A jak wyglądało życie Franciszki Arnsztajn?
Jej losy były szczególnie tragiczne. To osoba, która zerwała kontakt z kulturą żydowską i religią, a przy końcu swojego życia trafiła do warszawskiego getta. Jej śmierć owiana jest tajemnicą. Hanna Krall w swej książce "Wyjątkowo długa linia" podaje wersję, że w czasie likwidacji getta Franciszka przypięła sobie order Polonia Restituta i powiedziała do SS-mana "proszę strzelać". Franciszka urodziła się w Lublinie i tu mieszkała prawie całe swoje życie. W roku 1934, po śmierci męża i syna, przeprowadziła się do Warszawy i zamieszkała u swojej córki Stefanii. Nie musiała iść do warszawskiego getta, jednak mimo to zdecydowała się, bo chciała solidaryzować się ze swoim narodem. Pola Gojawiczyńska i Ewa Szelburg- Zarembina zaproponowały jej schronienie, ale odmówiła. Przyznam, że przez wiele lat nigdy specjalnie nie interesowałem się historią swojej rodziny, to przyszło z czasem. Tak naprawdę mało o tym wiedziałem. Moja matka, która zmarła dwa lata temu, mówiła niewiele i niechętnie o historii rodziny.

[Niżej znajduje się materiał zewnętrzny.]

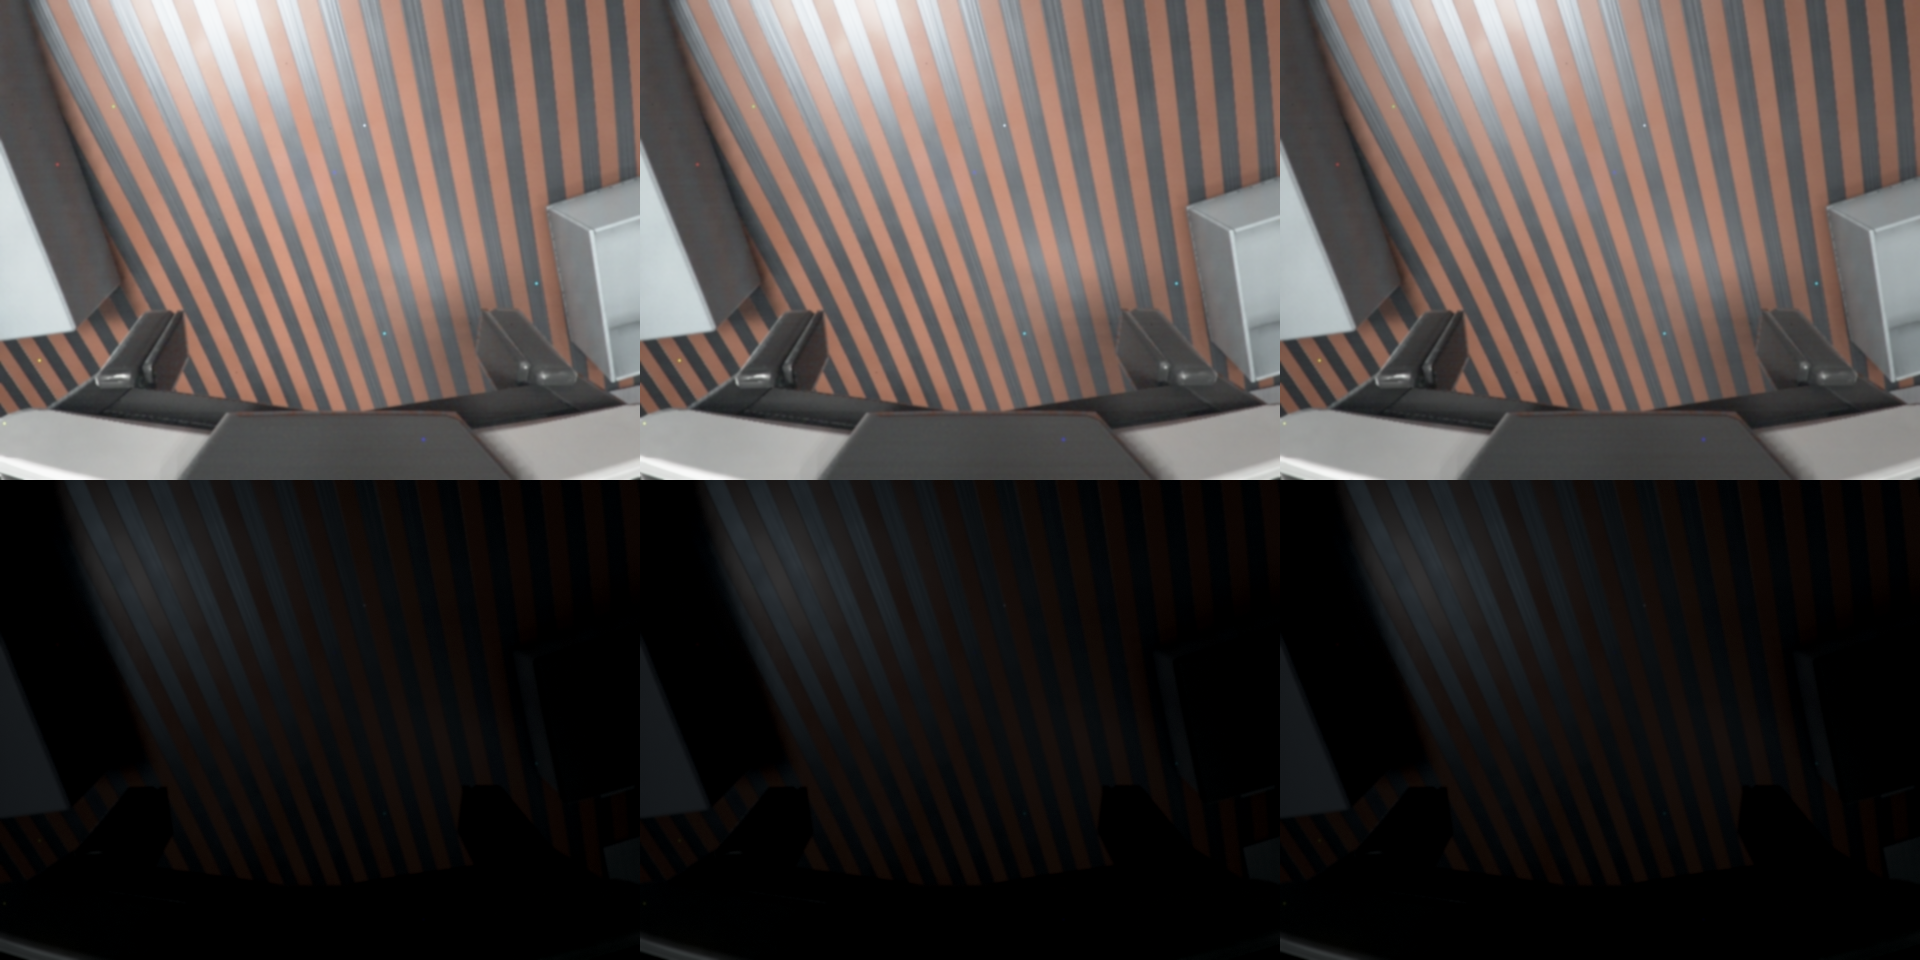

Co więc zmotywowało Pana do poznania historii Arnsztajnów i Meyersonów? Jak doszło do powstania dokumentu?
Ważnym motywem dla mnie była książka Hanny Krall "Wyjątkowo długa linia". Ona pozwoliła mi inaczej spojrzeć na całą tę historię, a przede wszystkim poniekąd poznać ją. Film dokumentalny jest świetnym narzędziem do poznawania świata. W dzisiejszych czasach nie jest prostą sprawą zrobić taki film, bo głównie interesujemy się współczesnością. Trudno było zdobyć środki finansowe. Dzięki Lubelskiemu Funduszowi Filmowemu taka możliwość się pojawiła.

Zdjęcia realizowane w Lublinie do Pana dokumentu już się rozpoczęły. Które miejsca w naszym mieście zobaczymy w ujęciach kamery?
Zgadza się, zdjęcia rozpoczęliśmy w środę, kręcić będziemy przez tydzień. Miejsca, które uchwyci kamera to: Brama Grodzka Teatr NN, Muzeum Czechowicza, Teatr Osterwy, kościół Dominikanów i Archiwum Państwowe.

Czy w filmie pojawią się osoby związane z naszym miastem?
Tak. Będą to m.in. rozmowy prowadzone z Robertem Kuwałkiem, Aleksandrą Zińczuk, Ewą Łoś oraz ojcem Tomaszem Dostatnim.

Na koniec naszej rozmowy chciałabym zapytać, jak podoba się Panu Lublin?
Czuję się tu jak u siebie w domu, a ostatnio jestem w Lublinie dosyć często. Stare Miasto jest urzekająco piękne i - w przeciwieństwie do warszawskiej Starówki - prawdziwe.

Andrzej Titkow

Scenarzysta, reżyser filmów dokumentalnych i fabularnych, poeta.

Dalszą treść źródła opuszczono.